Date Published: September 20, 2017
Publisher: Springer International Publishing
Author(s): Matheus O. Costa, Roman Nosach, John C.S. Harding.
Most interactions between pathogenic microorganisms and their target host occur on mucosal surfaces of internal organs such as the intestine. In vitro organ culture (IVOC) provides an unique tool for studying host-pathogen interactions in a controlled environment. However, this technique requires a complex laboratory setup and specialized apparatus. In addition, issues arise when anaerobic pathogens are exposed to the hyperoxic environment required for intestinal culture. The objective of this study was to develop an accessible 3D–printed device that would allow manipulation of the gas mixture used to supply the tissue culture media separately from the gas mixture exposed to the mucosal side of explants.

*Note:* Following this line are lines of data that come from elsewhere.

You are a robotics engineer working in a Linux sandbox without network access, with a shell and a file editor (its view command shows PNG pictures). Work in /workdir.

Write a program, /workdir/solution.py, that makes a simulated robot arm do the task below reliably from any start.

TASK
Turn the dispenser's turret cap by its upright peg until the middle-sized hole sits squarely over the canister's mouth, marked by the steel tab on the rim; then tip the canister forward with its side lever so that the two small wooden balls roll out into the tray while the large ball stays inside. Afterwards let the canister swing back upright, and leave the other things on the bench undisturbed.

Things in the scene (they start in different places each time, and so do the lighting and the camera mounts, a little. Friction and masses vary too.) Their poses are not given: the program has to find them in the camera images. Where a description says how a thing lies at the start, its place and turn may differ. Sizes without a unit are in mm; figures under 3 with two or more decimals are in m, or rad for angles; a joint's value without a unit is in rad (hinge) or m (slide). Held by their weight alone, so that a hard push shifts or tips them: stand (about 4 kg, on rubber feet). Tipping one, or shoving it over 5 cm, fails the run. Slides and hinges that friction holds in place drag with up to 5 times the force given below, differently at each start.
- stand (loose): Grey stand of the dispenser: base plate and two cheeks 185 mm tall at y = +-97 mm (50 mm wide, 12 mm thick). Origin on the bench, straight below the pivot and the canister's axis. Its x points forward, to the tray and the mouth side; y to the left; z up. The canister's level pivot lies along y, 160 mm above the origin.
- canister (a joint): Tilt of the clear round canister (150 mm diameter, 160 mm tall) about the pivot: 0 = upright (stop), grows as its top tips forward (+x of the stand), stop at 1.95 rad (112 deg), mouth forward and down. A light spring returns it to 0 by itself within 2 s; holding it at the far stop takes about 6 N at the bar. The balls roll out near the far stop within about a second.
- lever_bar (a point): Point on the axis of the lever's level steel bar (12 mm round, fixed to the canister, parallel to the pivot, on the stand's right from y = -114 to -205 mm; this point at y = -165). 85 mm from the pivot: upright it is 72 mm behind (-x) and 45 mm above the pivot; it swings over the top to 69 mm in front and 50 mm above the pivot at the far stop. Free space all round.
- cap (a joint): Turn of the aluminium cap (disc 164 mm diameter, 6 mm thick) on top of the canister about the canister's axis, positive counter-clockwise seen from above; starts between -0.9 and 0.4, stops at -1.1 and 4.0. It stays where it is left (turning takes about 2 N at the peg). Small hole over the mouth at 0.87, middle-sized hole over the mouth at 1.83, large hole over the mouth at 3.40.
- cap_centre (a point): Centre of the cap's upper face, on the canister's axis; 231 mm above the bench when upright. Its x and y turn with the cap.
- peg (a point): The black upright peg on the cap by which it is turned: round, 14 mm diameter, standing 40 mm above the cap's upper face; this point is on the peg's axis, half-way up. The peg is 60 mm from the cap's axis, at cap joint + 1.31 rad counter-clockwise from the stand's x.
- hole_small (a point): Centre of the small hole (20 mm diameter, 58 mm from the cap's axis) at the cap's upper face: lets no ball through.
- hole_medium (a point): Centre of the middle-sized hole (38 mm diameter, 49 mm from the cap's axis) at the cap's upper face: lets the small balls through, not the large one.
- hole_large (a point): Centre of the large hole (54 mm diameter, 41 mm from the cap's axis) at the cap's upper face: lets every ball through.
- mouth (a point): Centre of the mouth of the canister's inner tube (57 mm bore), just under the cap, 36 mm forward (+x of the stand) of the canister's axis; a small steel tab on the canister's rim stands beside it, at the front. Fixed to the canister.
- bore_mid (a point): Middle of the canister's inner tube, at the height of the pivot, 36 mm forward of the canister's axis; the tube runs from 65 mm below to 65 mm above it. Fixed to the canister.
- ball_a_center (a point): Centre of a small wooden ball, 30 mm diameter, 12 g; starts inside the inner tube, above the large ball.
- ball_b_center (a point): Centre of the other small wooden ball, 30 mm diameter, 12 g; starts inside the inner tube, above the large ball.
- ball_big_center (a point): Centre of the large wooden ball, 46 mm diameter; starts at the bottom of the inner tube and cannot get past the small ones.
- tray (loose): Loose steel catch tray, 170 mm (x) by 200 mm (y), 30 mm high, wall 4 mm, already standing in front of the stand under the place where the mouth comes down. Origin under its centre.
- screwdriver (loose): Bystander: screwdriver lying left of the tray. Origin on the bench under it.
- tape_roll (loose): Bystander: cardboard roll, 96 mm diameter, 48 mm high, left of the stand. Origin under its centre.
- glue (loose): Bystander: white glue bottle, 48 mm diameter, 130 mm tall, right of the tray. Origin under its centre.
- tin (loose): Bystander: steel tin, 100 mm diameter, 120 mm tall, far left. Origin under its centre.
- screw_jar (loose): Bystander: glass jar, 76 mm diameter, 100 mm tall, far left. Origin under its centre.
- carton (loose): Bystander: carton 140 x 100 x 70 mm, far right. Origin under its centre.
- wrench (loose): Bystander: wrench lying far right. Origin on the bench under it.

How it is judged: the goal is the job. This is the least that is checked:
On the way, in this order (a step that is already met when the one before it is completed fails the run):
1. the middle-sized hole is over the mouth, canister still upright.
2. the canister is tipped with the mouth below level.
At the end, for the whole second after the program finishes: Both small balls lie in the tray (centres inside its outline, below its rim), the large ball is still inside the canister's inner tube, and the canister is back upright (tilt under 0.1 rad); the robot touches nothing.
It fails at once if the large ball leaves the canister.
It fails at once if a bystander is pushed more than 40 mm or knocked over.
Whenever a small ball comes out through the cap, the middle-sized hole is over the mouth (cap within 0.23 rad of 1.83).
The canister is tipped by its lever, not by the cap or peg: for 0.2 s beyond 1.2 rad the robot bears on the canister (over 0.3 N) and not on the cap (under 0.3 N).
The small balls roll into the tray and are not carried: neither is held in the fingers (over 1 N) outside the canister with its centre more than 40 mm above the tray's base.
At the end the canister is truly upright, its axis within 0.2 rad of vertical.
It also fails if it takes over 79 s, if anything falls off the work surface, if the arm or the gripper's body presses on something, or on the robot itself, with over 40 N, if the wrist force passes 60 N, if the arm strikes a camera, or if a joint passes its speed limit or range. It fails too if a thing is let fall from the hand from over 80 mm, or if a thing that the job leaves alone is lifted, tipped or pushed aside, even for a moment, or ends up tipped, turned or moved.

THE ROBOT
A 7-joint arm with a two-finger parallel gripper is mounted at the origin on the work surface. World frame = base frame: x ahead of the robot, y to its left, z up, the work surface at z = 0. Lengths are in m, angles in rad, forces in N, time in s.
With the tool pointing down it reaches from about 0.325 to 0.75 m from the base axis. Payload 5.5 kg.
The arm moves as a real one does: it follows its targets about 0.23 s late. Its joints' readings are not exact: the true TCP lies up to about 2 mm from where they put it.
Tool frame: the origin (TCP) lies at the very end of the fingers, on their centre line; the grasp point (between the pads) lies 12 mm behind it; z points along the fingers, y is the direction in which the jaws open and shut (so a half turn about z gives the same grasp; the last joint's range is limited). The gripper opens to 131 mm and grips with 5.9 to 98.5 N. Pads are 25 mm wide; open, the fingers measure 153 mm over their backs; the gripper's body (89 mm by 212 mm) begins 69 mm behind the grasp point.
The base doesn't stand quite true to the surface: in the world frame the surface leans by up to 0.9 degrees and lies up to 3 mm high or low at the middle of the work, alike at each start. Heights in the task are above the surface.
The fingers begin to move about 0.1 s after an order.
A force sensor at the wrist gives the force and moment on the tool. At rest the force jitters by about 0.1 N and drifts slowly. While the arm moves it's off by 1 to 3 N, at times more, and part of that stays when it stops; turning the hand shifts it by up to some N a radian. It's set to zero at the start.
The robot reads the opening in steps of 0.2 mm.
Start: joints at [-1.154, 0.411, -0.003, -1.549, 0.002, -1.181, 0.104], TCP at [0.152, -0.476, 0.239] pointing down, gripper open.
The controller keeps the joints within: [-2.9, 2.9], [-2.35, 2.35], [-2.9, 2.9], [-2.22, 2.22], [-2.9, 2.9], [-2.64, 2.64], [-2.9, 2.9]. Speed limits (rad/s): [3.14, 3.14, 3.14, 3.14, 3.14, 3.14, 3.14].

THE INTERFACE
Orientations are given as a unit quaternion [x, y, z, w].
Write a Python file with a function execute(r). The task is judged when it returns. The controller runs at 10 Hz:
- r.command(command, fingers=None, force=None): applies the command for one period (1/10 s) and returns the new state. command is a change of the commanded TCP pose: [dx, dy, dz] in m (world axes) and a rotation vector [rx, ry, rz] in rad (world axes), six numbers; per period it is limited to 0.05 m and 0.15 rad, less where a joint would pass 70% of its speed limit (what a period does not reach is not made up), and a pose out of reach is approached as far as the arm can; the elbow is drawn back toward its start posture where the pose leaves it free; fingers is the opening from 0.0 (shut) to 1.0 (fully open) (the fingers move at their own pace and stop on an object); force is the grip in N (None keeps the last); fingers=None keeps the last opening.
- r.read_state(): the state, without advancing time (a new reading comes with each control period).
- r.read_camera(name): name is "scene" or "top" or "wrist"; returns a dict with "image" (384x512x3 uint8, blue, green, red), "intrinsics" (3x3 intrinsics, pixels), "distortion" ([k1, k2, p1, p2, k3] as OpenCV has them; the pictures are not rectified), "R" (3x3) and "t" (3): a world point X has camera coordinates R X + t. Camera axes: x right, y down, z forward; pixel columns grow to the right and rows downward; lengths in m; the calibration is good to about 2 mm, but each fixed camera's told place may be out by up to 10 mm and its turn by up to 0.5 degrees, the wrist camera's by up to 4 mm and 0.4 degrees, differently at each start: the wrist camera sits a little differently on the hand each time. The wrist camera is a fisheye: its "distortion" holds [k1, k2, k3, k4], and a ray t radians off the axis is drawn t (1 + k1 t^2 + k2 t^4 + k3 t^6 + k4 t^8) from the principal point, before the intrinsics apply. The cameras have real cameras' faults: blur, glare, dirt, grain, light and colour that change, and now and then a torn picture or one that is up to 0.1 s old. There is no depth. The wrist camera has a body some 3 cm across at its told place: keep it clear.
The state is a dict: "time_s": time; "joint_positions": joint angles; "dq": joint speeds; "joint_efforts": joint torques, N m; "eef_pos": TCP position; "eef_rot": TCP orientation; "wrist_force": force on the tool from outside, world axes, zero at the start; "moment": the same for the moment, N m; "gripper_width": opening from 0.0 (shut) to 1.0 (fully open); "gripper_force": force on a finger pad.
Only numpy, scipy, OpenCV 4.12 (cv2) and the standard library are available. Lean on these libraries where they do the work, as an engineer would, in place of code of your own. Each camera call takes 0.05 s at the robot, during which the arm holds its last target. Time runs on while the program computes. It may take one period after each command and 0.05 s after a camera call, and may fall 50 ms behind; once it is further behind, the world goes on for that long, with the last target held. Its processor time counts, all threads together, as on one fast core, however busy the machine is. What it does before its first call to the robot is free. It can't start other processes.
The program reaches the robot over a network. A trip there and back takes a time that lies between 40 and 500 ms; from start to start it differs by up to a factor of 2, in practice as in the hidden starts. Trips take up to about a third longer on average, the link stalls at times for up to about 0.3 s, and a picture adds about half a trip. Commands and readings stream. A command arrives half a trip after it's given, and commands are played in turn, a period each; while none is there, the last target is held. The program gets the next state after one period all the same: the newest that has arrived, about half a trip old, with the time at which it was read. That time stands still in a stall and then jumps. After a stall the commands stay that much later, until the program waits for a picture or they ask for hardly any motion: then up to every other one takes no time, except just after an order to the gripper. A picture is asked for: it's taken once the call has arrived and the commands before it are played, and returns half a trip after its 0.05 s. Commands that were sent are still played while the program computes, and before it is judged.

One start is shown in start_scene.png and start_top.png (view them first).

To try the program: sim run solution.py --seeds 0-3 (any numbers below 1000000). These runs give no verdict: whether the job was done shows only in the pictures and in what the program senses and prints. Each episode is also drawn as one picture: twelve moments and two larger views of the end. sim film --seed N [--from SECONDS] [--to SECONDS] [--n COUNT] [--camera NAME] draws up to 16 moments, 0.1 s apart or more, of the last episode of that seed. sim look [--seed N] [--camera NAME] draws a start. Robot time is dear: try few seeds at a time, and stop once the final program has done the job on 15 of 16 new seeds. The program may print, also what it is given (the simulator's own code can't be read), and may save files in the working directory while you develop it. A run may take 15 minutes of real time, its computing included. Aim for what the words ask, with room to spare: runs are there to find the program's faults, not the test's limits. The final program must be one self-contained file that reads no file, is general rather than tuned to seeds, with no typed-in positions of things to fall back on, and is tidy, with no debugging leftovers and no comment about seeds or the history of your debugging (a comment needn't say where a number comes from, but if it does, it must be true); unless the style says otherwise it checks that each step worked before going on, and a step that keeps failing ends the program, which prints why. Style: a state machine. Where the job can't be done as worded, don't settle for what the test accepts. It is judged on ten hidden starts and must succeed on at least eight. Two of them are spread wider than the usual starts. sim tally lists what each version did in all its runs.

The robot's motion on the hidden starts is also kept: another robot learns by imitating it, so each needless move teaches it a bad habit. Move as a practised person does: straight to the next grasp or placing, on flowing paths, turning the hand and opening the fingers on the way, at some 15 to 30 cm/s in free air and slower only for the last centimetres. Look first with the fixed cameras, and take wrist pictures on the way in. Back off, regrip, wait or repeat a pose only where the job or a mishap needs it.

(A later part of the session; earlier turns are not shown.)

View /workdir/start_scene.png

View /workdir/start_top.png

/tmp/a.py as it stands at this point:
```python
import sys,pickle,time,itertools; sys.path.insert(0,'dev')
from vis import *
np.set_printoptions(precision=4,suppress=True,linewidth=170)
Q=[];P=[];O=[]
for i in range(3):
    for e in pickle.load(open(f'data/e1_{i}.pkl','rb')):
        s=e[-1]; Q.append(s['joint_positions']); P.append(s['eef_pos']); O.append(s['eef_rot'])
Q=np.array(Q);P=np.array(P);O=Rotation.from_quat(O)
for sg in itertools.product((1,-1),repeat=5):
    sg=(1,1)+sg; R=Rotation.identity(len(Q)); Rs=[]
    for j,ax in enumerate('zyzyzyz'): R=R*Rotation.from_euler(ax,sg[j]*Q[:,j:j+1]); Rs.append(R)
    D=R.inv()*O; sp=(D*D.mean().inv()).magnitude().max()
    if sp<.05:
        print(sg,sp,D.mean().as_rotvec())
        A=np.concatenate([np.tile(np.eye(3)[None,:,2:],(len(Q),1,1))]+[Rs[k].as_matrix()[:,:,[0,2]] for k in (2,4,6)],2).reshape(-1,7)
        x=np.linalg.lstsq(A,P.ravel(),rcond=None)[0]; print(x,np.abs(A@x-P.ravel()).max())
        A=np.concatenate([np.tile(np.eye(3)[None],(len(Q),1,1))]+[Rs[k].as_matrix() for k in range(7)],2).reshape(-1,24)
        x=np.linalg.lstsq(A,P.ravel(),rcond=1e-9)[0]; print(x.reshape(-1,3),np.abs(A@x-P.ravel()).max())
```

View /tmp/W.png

Porcine colon explants from 2 pigs were prepared (n = 20) and cultured for 0h, 8h, 18h and 24h using the device. After the culture period, explants were fixed in formalin and H&E stained sections were evaluated for histological defects of the mucosa. At 8h, 66% of samples displayed no histological abnormalities, whereas samples collected at 18h and 24h displayed progressively increasing rates of superficial epithelial erosion and epithelial metaplasia.
The 3D–design reported here allows investigators to setup intestinal culture explants while manipulating the gas media explants are exposed to, to support tissue viability for a minimal of 8h. The amount of media necessary and tissue contamination are potential issues associated with this apparatus.
The online version of this article (10.1186/s41205-017-0018-z) contains supplementary material, which is available to authorized users.
The intestinal mucosa is an active host-microorganism interaction interface, and when innate and humoral immune defenses mechanisms fail, infection and disease result. Understanding virulence mechanisms of pathogenic microorganisms, and their consequences, provides an alternative target for disease prevention and mitigation . In vitro models provide advantages for studying virulence mechanisms, given the controlled environment and ease of sample collection. In vitro organ culture (IVOC) involves excision of a small volume of tissue from a healthy donor, and its subsequent culture in appropriate media in the laboratory for a number of days. IVOCs preserve important tissue characteristics, such as different cell types and tissue architecture, while providing a controlled and accessible environment to study host-pathogen interactions [2, 3]. To prevent acidification of the culture media and maintain tissue viability, intestinal IVOCs require a hyperoxic gas environment [4–6]. Sealed chambers are usually placed within incubators for culture, an expensive setup that requires extensive bench space and is potentially an explosion hazard due to the high oxygen content [6, 7]. In addition, this setup becomes a challenge when studying host interactions with anaerobic pathogens, due to the hyperoxic environment. Here, we describe and evaluate a 3D–printed device to allow the use of different gas mixtures in the culture media, compared to the mucosal aspect of the tissue.
This study describes a low-cost, 3D–printed device used for intestinal explant culture without the need of a hyperoxic chamber or incubator. 3D–printing required approximately 2 h including manual removal of leftover filament and printing debris. No leakage was observed after 24 h of continuous liquid media circulation through the circuit, and the media was maintained constantly at 37 °C.
The design described here consistently supported porcine colon explants for up to 8 h with minimal disruption of tissue viability. It also provides an alternative culture method that does not require the use of a hyperoxic chamber, and is particularly suited for situations where a gas environment other than atmospheric is needed on the mucosal aspect of the explant.